Global Payments are a $2.2 tn cash cow for banks🤑 CBDC and financial inclusion💸 Cross-border regulatory friction❌
1. McKinsey Global Payment Report: a $2.2 trillion cash cow for banks
2. IMF: CBDC and financial inclusion
3. WEF: Cross-border regulatory friction
Today’s art: Juvenile Frogfish, Richard Turrin, Siladen Island, Indonesia 2023
Note grains of sand on its back. Total length 4 mm.
Frogfish are amongst underwater photographers’ favorite “critters” to look for underwater. They are so well camouflaged and adapted to their immediate surroundings that they are rarely detected. Often called grotesque, frogfish were declared “The spawn of Satan” by the mayor of Bitung, Indonesia.

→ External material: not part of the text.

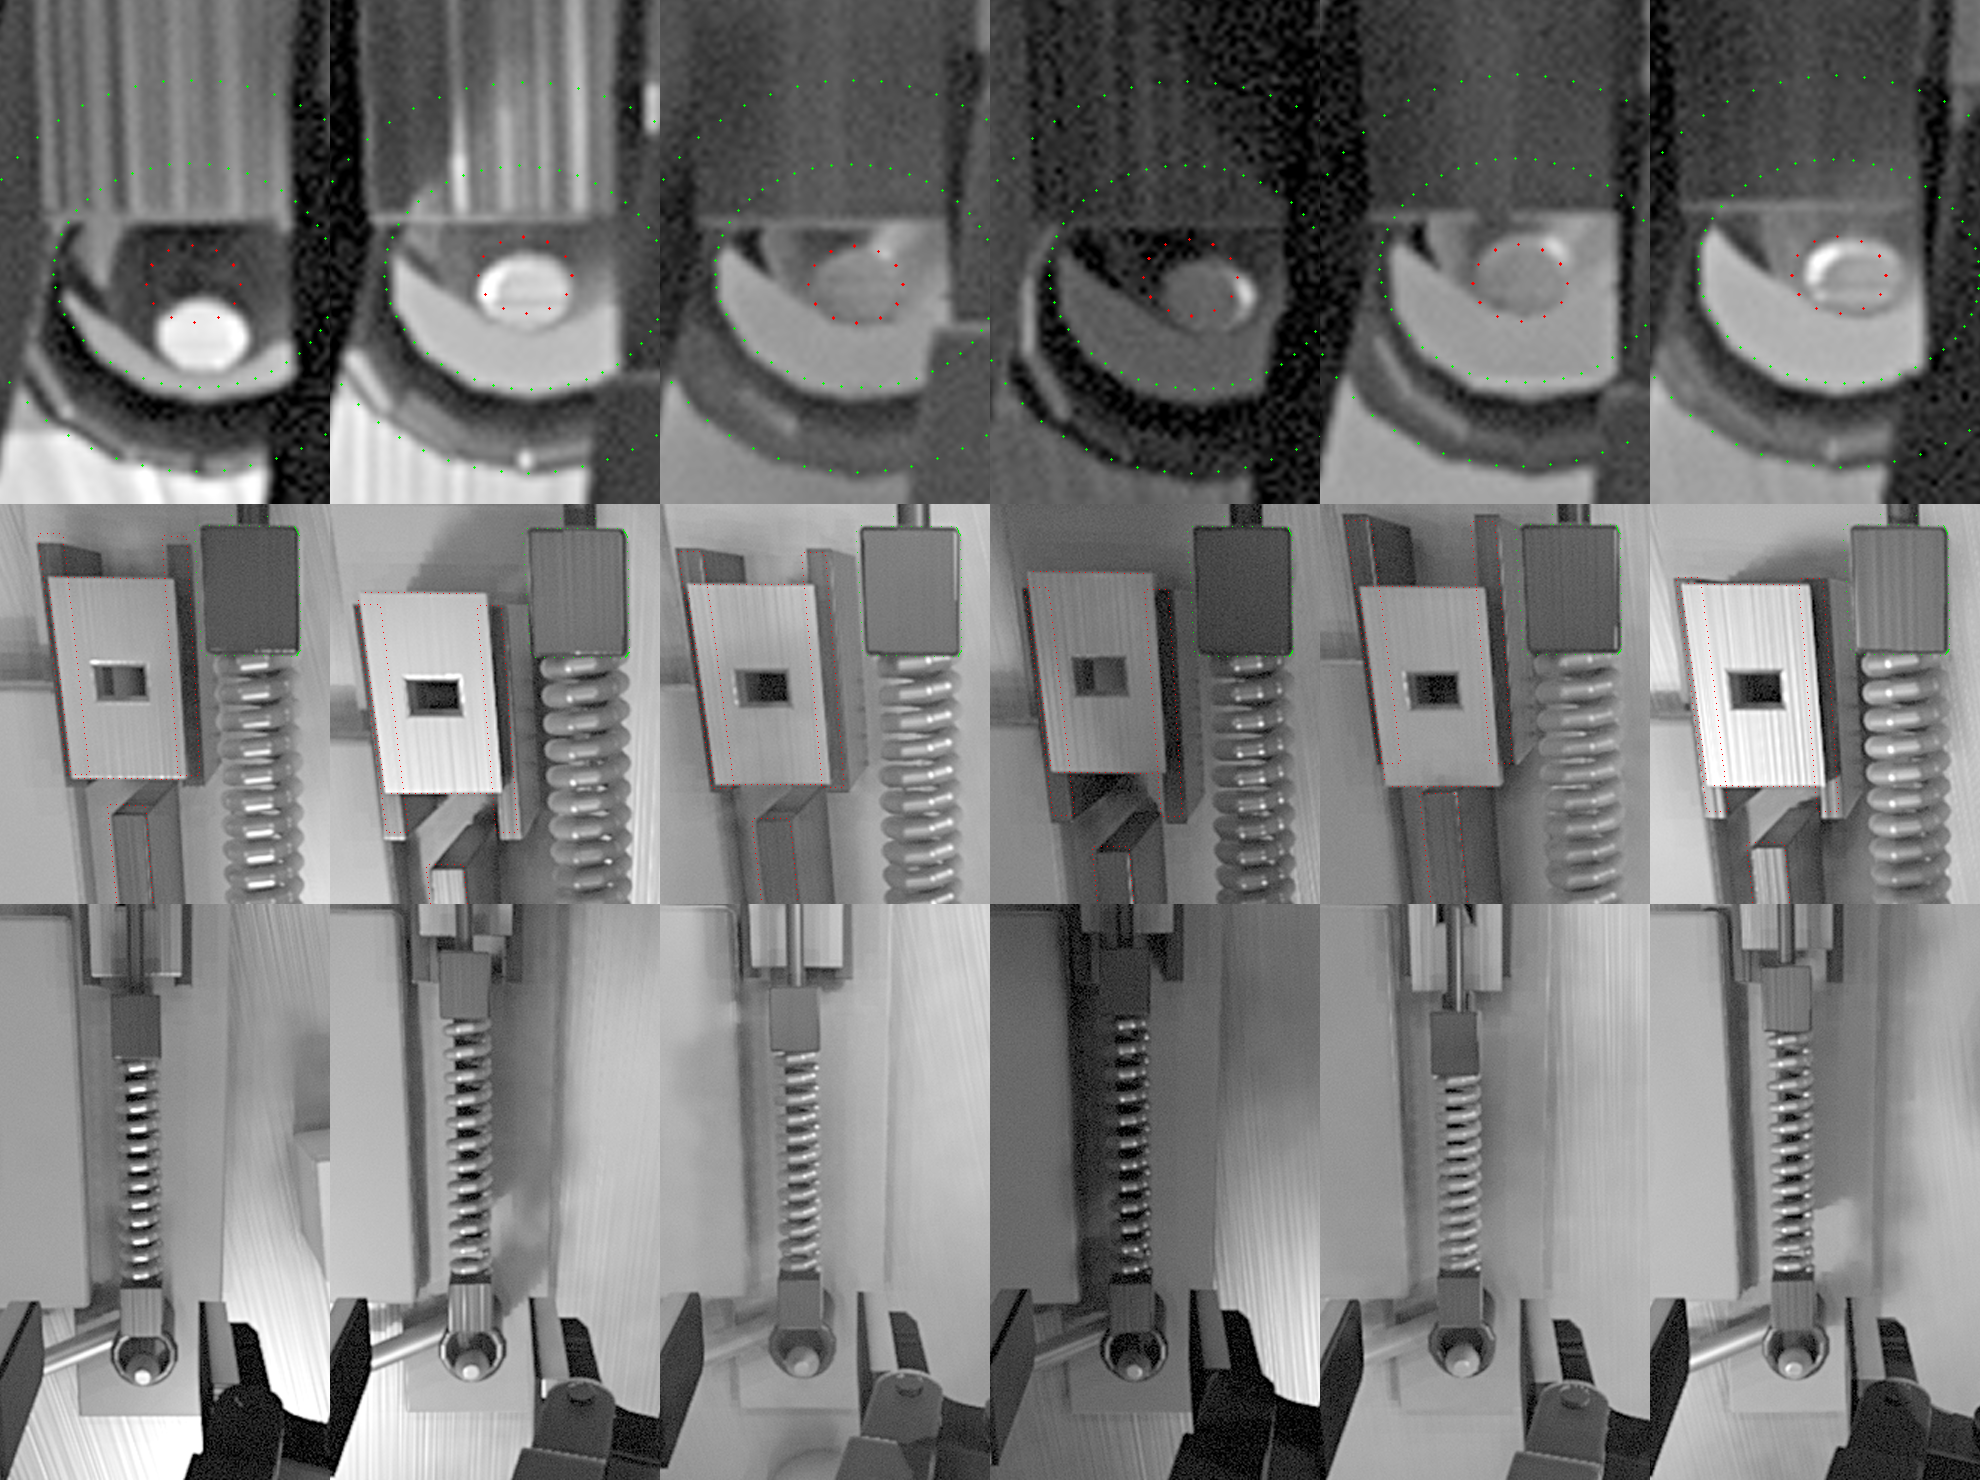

Frogfish (Frog fish, frogfishes) are very misunderstood and very little is known about this unique underwater lie-in-wait predator. The hairy frogfish, Antennarius striatus, is a special type of frogfish that is one of the most popular subjects for underwater photographers.
1. McKinsey Global Payment Report: a $2.2 trillion cash cow for banks
Mckinsey talks bank payment revenue and why it’s a cash cow that needs to be slain!

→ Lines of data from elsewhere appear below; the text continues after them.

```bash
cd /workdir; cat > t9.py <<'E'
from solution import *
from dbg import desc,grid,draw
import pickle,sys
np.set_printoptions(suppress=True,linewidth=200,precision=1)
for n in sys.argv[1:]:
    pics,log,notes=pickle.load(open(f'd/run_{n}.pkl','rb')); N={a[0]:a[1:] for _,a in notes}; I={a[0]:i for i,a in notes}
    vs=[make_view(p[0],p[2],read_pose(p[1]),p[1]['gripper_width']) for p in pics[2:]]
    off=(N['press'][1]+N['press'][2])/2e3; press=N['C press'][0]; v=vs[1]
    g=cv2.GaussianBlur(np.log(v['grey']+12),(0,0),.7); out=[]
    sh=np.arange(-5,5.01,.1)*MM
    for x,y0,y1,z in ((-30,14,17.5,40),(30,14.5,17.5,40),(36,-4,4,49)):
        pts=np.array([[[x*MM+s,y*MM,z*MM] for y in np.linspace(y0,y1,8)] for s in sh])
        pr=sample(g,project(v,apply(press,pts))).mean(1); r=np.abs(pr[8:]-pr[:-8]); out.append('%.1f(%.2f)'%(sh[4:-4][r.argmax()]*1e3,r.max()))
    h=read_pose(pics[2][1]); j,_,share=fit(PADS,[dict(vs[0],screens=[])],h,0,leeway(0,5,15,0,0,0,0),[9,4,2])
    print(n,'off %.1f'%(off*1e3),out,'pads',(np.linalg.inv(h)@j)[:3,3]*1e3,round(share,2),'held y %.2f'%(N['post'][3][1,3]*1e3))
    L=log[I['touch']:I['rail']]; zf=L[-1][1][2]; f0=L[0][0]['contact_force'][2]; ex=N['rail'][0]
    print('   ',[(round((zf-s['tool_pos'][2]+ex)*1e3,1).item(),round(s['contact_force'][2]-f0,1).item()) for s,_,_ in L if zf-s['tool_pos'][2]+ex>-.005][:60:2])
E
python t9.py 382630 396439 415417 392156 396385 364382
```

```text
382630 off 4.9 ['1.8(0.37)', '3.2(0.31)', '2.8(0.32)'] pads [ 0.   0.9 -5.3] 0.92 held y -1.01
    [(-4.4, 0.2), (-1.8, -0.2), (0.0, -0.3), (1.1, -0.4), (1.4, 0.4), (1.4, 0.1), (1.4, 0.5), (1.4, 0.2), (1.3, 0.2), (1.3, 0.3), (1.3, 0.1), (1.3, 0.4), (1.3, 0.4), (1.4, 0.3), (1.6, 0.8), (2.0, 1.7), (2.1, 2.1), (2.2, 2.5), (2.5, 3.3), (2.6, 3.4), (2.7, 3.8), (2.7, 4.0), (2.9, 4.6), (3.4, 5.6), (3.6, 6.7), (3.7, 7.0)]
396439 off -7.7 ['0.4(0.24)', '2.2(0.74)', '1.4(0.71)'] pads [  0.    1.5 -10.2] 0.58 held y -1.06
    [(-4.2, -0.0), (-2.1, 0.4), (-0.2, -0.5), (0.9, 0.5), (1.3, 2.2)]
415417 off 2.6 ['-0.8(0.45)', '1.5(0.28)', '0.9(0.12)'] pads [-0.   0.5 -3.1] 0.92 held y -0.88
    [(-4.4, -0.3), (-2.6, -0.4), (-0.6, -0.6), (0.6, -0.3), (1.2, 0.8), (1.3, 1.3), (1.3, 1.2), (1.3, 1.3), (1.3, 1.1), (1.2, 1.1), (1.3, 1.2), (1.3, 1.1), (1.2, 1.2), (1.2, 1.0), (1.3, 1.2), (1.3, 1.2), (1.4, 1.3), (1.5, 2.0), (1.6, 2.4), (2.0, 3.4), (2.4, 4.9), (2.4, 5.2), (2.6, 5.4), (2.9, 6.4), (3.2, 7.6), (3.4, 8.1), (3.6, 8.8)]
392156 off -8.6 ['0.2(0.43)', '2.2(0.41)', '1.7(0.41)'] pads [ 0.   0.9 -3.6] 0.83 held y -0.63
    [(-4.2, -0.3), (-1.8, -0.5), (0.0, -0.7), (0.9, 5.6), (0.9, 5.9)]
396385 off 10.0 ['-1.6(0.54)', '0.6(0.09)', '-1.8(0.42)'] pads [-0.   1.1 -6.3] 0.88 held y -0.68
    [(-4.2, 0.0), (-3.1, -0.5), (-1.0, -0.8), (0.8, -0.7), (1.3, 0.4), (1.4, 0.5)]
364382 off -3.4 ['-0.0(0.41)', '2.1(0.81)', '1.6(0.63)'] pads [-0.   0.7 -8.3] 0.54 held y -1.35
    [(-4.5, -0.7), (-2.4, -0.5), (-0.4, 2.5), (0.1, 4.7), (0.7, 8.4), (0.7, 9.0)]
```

👉TAKEAWAYS: My contrarian perspective after the ❌
✅ Global payments revenue grew by double digits for the second year in a row.
❌ This is more than $2.2 trillion, an all-time high representing a global tax on society. For North America 2.2% of GDP!
❌ At more than 37% of bank revenue, high payment fees are a cash cow!
✅ Sustained growth in India, fueled by cash displacement, moved it into the top five countries for payments revenues.
❌ Cash transaction fell by 7% in India based on UPI’s digital payments, which grew 10x over the past 5 years and is projected to grow at roughly 35 %/yr. Given India's switch to digital and CBDC how much longer will “cash-rich, high-friction pockets” exist?
✅ For the first time in several years, interest-based revenue contributed nearly half of revenue growth.
❌ Half of 2022’s revenue growth came from rising interest rates, exclipsing fees as the main source of growth. Banks are profiting from the holding time of your money due to high rates and shows why CBDC and instant payments are a necessity.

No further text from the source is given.